Close-up of five Swedish meatballs smothered in creamy gravy next to a dollop of bright red lingonberry jam.

Follow this recipe to make tender, flavorful Swedish meatballs (Köttbullar) served with a rich cream sauce and traditional lingonberry jam.

Ingredients

Scale
  • 1 lb ground beef
  • 1 lb ground pork
  • 1 small yellow onion, finely minced
  • 1/2 cup plain breadcrumbs
  • 1/2 cup heavy cream
  • 1 large egg, lightly beaten
  • 1 teaspoon salt
  • 1/2 teaspoon ground allspice
  • 1/4 teaspoon ground nutmeg
  • 1/4 teaspoon black pepper
  • 2 tablespoons butter, for frying
  • 1 tablespoon vegetable oil, for frying
  • For the Gravy: 2 tablespoons butter
  • 2 tablespoons all-purpose flour
  • 2 cups beef broth
  • 1/2 cup heavy cream
  • 1 teaspoon soy sauce or browning sauce
  • Salt and pepper to taste
  • For Serving: Lingonberry jam and boiled or mashed potatoes

Instructions

  1. In a small bowl, combine the breadcrumbs and heavy cream.
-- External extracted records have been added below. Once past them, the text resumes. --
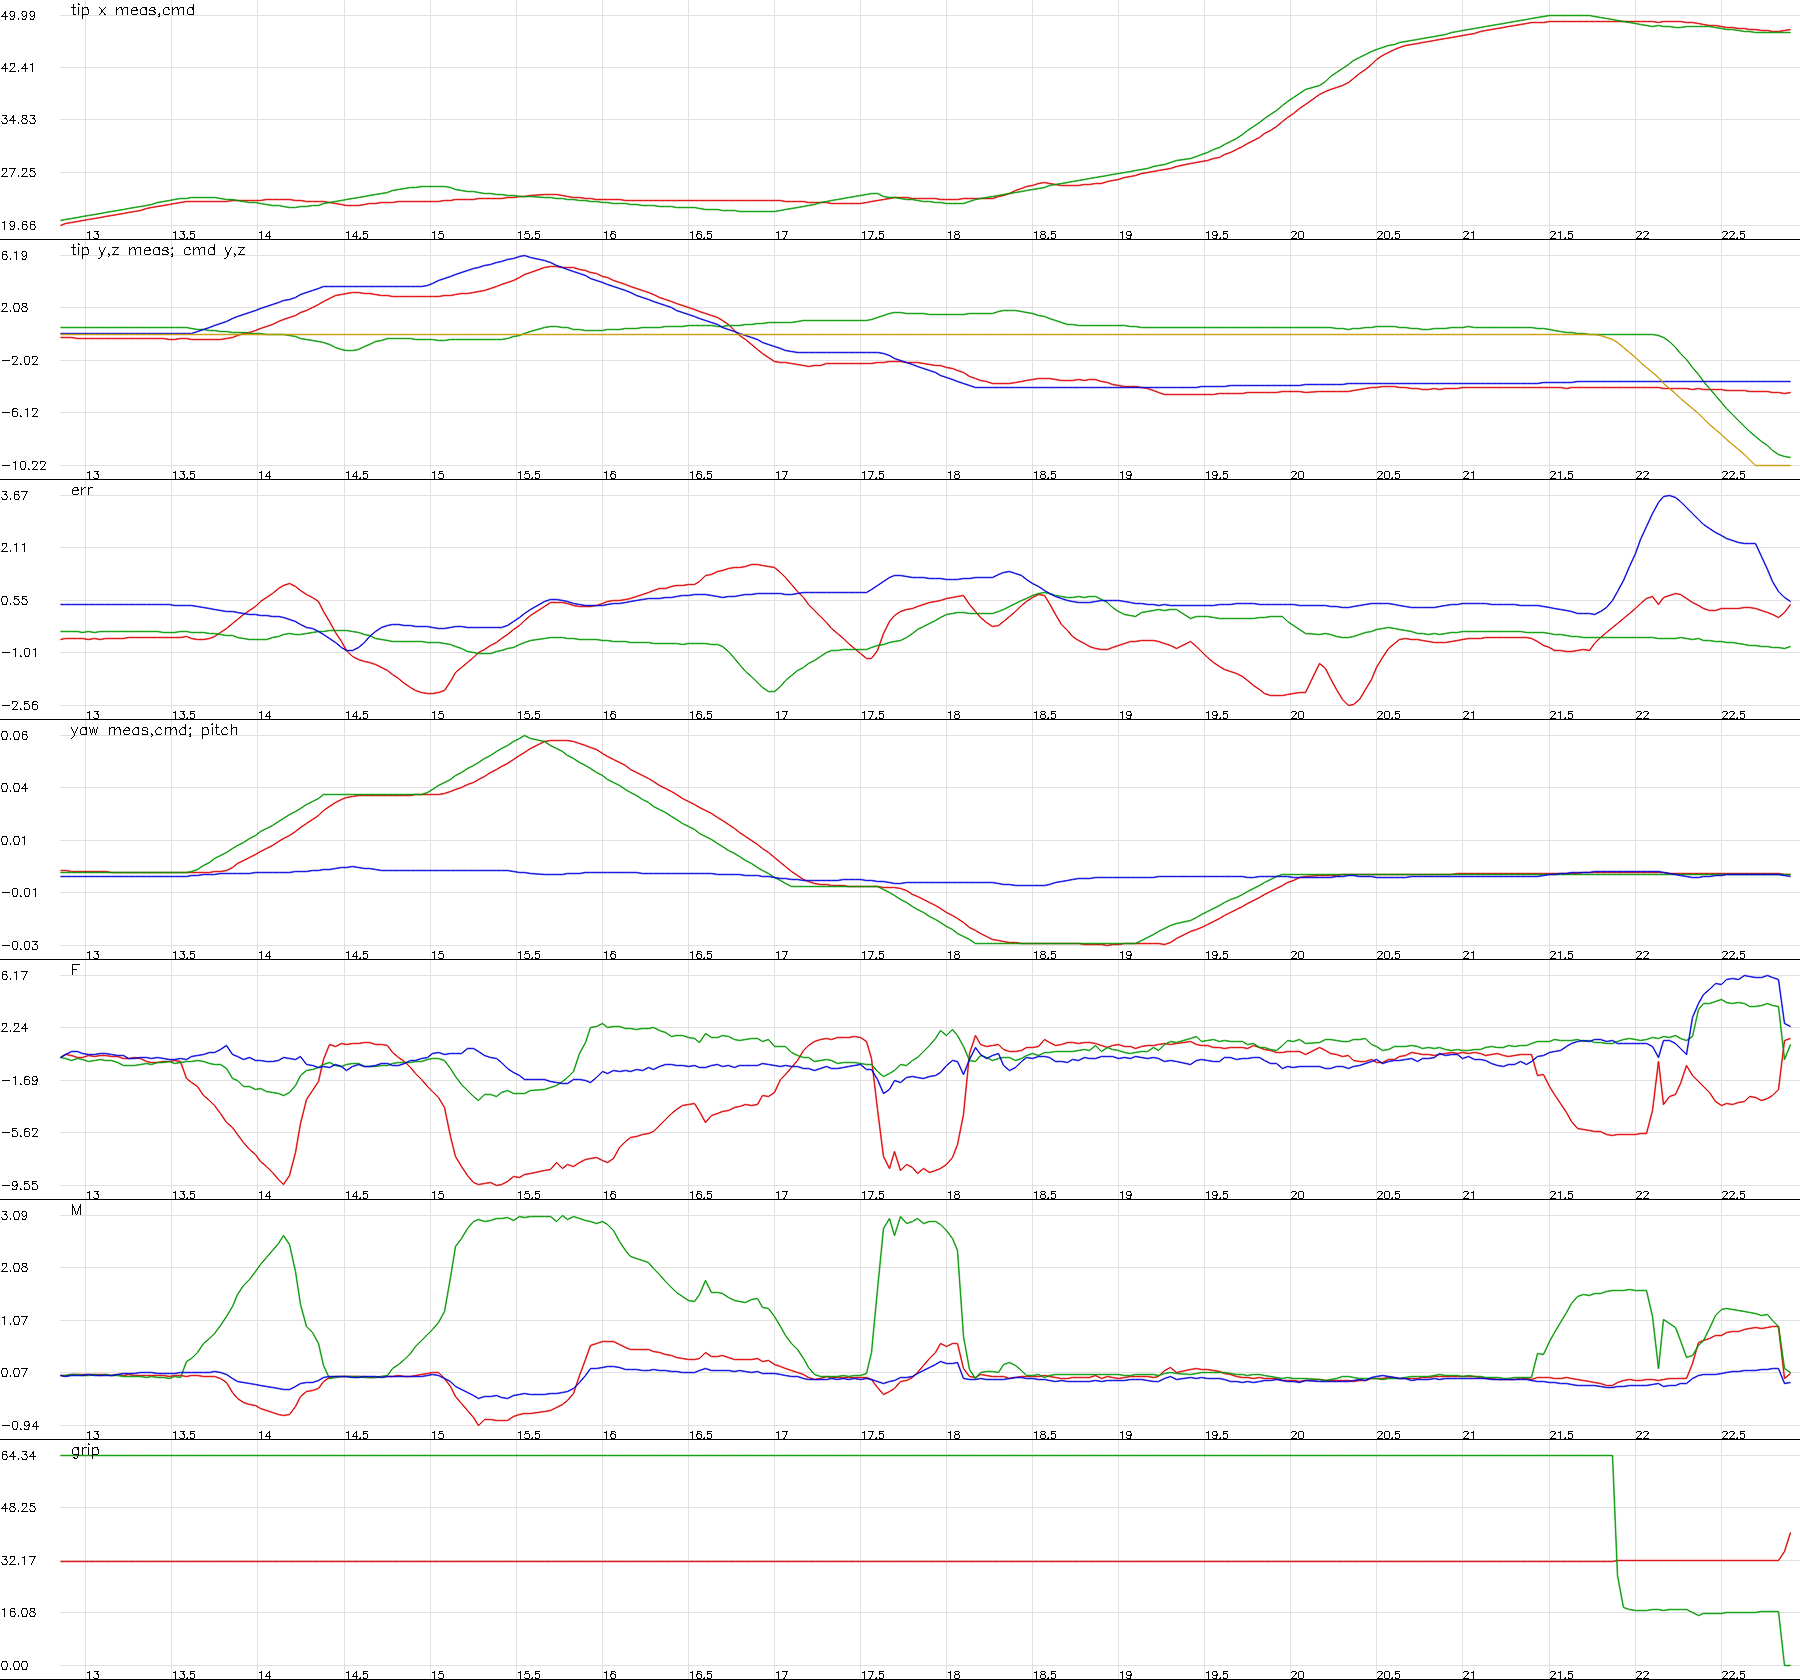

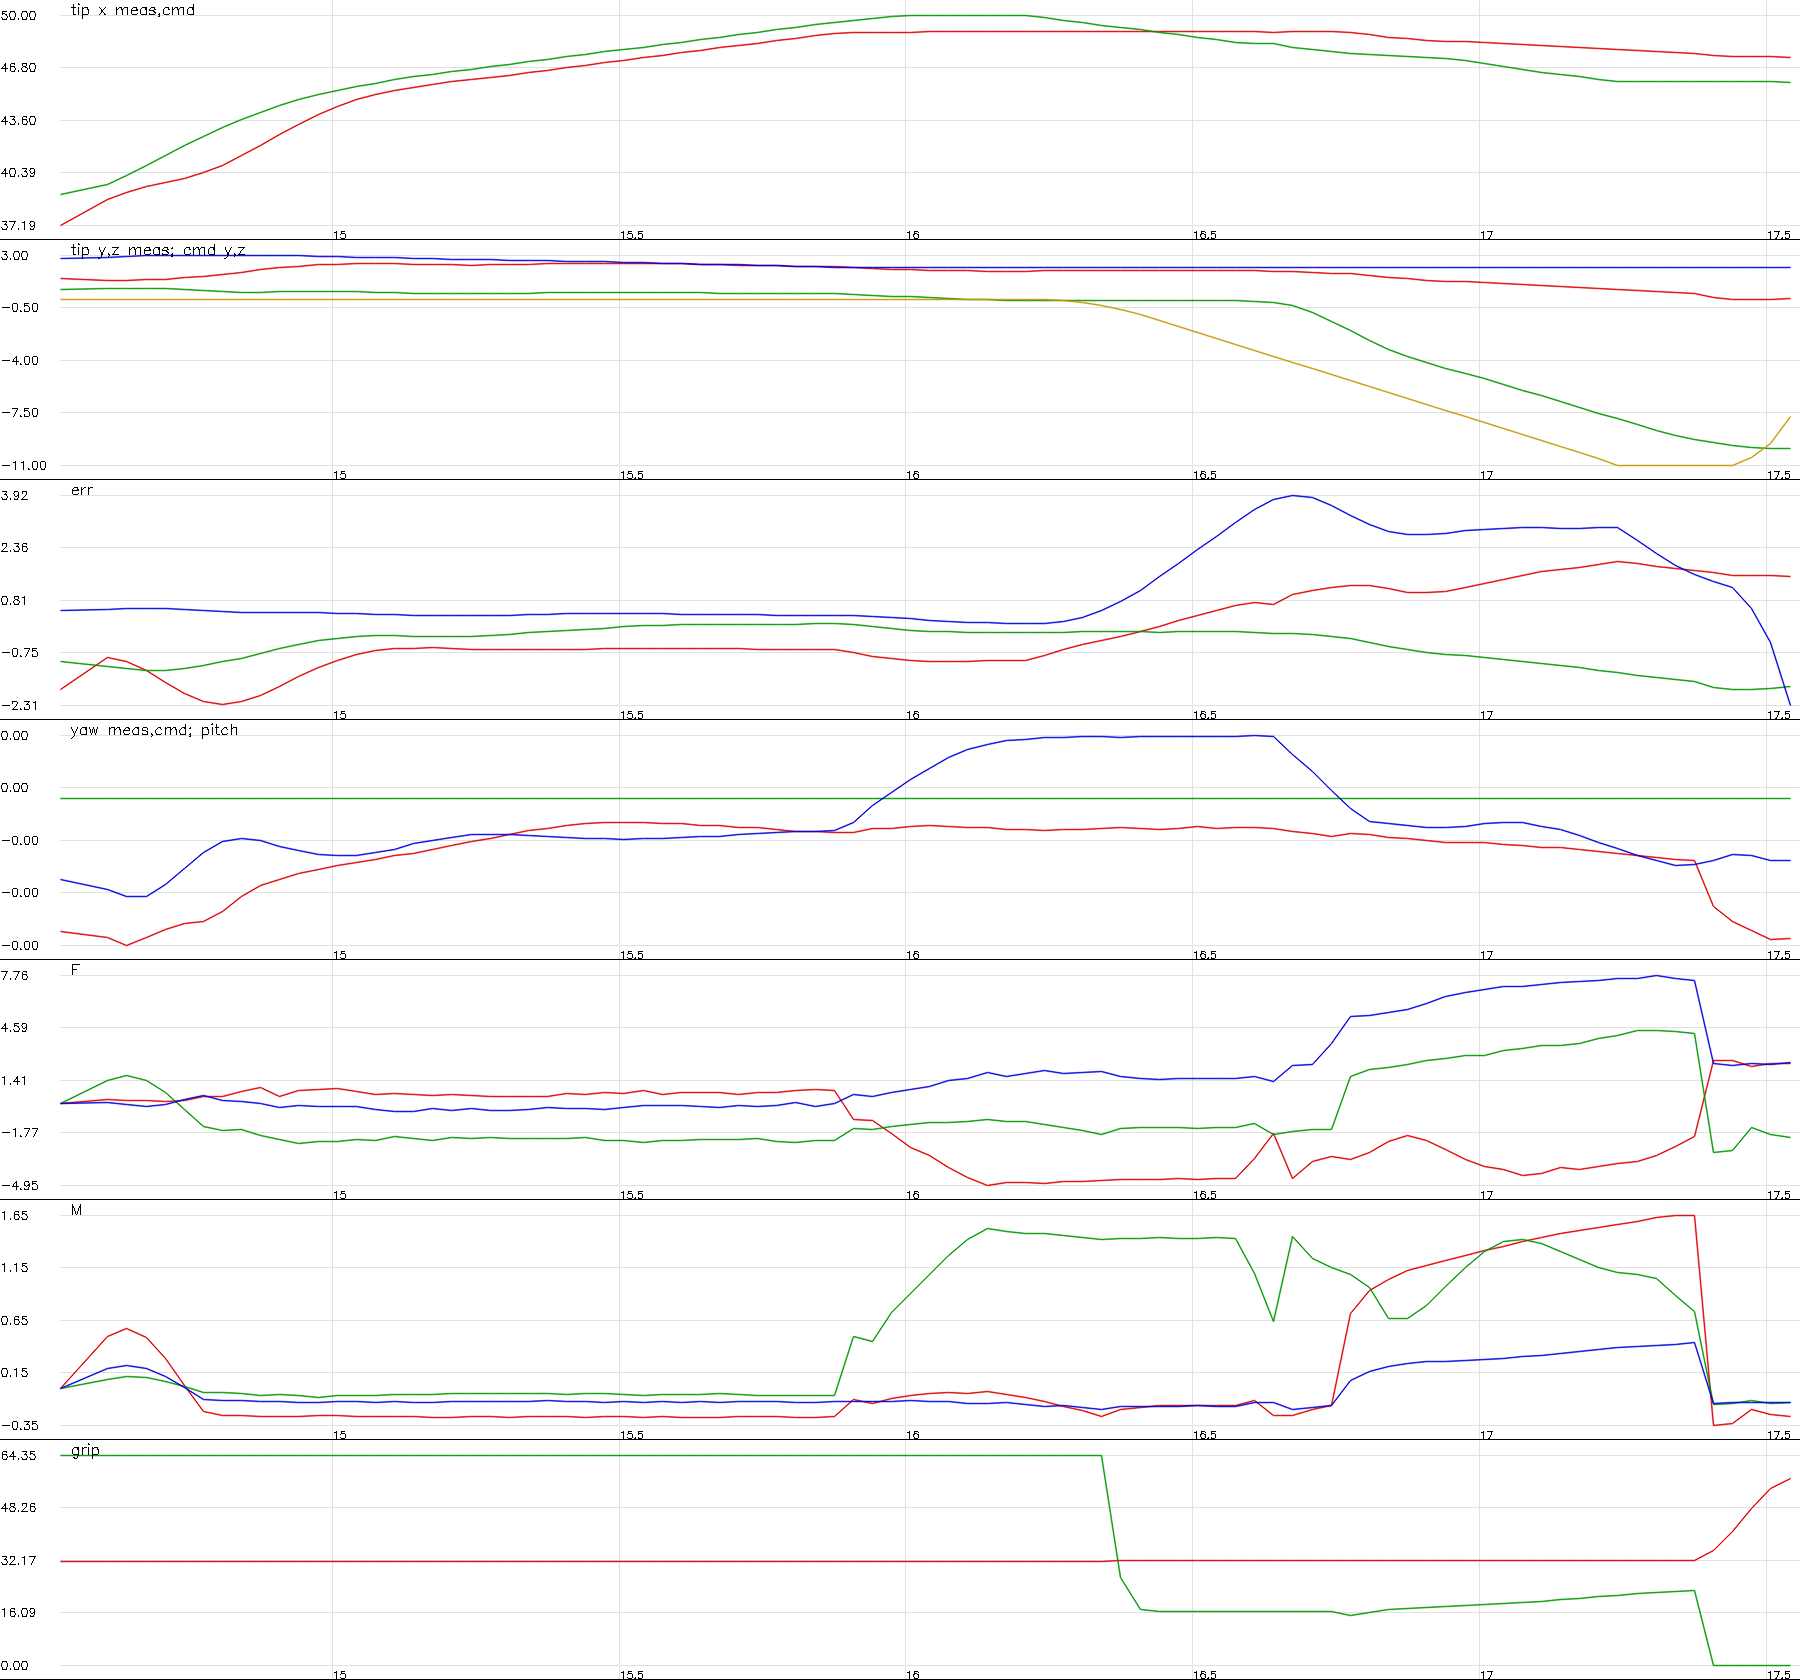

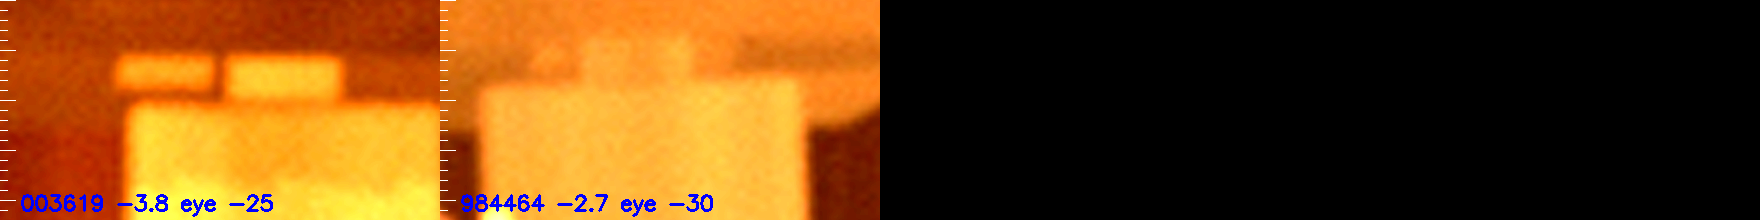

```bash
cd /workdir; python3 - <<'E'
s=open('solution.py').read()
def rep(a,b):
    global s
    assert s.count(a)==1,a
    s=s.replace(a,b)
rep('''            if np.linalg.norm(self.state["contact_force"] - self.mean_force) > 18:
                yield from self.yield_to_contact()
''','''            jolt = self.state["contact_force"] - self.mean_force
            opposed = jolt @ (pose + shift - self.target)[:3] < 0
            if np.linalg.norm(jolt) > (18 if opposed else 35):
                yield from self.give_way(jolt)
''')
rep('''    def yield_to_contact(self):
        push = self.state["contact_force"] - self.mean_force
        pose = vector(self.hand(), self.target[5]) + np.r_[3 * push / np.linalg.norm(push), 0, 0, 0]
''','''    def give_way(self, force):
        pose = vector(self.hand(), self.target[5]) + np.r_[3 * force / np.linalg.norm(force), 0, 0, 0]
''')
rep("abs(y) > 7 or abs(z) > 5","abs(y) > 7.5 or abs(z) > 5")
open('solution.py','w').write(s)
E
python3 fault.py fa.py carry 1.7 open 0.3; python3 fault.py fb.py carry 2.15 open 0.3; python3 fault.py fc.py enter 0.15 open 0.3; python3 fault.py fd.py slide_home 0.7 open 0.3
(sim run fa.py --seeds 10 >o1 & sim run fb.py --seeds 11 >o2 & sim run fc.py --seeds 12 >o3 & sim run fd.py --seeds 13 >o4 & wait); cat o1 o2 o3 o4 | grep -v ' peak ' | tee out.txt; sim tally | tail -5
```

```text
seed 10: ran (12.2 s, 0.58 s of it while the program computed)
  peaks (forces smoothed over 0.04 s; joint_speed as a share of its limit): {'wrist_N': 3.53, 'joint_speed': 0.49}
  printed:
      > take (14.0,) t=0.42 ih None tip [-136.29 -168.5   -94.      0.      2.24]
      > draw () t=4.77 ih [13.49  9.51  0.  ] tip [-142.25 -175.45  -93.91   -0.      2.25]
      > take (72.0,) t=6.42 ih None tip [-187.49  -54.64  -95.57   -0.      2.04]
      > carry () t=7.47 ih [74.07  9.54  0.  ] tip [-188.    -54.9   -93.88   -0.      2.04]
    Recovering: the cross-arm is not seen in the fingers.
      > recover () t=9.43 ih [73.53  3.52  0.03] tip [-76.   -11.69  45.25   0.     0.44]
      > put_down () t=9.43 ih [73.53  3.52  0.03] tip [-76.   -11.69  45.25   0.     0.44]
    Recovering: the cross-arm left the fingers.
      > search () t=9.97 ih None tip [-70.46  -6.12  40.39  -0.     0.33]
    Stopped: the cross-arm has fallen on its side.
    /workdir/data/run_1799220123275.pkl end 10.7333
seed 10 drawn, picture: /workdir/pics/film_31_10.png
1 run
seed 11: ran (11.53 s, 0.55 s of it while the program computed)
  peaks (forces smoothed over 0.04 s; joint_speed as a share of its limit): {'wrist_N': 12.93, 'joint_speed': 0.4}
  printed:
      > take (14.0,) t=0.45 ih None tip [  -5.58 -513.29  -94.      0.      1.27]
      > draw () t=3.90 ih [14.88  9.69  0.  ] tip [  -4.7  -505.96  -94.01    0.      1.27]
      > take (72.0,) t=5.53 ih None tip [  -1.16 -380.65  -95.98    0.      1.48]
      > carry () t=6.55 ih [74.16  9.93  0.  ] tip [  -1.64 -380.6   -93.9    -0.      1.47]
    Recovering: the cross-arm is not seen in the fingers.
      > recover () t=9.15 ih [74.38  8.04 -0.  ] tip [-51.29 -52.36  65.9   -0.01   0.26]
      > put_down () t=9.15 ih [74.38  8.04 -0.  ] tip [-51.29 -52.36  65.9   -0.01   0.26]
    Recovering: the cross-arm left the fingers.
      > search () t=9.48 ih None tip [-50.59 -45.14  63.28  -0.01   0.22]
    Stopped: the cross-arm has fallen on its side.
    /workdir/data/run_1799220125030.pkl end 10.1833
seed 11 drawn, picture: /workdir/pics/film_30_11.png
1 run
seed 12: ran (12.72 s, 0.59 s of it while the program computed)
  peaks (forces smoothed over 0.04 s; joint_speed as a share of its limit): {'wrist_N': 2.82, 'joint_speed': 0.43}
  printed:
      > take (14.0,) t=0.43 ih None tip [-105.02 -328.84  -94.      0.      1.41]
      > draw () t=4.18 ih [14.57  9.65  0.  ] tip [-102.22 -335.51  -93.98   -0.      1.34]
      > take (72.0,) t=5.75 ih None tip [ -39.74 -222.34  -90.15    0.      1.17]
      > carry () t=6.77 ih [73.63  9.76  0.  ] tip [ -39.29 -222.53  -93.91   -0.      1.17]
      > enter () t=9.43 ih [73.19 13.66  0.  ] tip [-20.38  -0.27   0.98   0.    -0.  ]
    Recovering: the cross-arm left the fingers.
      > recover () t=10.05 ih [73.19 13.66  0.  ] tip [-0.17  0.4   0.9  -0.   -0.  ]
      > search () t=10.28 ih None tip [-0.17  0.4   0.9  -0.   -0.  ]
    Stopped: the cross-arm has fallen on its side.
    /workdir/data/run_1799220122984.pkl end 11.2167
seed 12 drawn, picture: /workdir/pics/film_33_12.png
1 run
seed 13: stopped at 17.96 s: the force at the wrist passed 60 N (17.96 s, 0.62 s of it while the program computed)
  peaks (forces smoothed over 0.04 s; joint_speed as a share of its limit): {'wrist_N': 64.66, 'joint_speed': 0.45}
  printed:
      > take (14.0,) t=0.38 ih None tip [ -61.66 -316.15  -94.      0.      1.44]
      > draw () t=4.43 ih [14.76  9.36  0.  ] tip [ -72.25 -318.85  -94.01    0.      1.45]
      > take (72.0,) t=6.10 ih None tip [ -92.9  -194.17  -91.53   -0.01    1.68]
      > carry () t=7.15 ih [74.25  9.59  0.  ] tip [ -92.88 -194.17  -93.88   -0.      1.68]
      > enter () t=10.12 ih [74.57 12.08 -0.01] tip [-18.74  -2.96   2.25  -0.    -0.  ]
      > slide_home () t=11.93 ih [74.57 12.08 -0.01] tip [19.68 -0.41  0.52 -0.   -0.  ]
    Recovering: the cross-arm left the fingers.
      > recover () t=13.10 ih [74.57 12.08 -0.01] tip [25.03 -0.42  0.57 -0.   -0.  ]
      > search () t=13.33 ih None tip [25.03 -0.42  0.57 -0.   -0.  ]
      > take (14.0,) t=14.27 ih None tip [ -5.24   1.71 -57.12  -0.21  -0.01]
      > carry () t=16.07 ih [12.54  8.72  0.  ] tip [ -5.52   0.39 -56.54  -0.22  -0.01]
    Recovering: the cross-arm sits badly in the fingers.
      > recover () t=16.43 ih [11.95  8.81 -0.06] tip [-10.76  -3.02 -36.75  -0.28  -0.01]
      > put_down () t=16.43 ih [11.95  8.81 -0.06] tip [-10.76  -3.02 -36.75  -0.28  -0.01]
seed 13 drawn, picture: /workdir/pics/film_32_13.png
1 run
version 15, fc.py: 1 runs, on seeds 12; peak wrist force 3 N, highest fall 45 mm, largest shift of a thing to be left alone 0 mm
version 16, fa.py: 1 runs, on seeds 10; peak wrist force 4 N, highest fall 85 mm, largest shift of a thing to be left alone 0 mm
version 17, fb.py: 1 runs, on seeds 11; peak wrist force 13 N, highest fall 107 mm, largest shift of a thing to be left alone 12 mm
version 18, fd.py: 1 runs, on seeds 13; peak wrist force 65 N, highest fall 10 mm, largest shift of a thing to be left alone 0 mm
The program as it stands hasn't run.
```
Let stand for 5 minutes until the cream is absorbed.
  2. In a large bowl, combine the ground beef, ground pork, minced onion, soaked breadcrumbs mixture, egg, salt, allspice, nutmeg, and pepper. Mix gently with your hands until just combined; do not overmix.
  3. Roll the mixture into small balls, about 1 inch in diameter. You should have about 40-50 meatballs.
  4. Heat the butter and oil in a large skillet over medium heat. Working in batches if necessary, brown the meatballs on all sides until cooked through, about 6-8 minutes total. Remove the meatballs and set them aside. Drain off excess fat, leaving about 2 tablespoons in the skillet.
  5. To make the gravy, add 2 tablespoons of butter to the skillet. Whisk in the flour and cook for 1 minute, stirring constantly.
  6. Gradually whisk in the beef broth until smooth. Bring the mixture to a simmer and cook until the gravy thickens slightly, about 3-5 minutes.
  7. Stir in the heavy cream and soy sauce. Season with salt and pepper to taste.
  8. Return the cooked meatballs to the gravy. Simmer gently for 5 minutes to heat them through.
  9. Serve the Swedish meatballs immediately with the gravy, a side of lingonberry jam, and potatoes.

Notes

  • For the most tender meatballs, chill the meat mixture for 30 minutes before rolling and cooking.
  • If you cannot find lingonberry jam, use cranberry sauce as a close substitute.
  • To ensure even cooking, use a meat thermometer; the internal temperature should reach 160°F (71°C).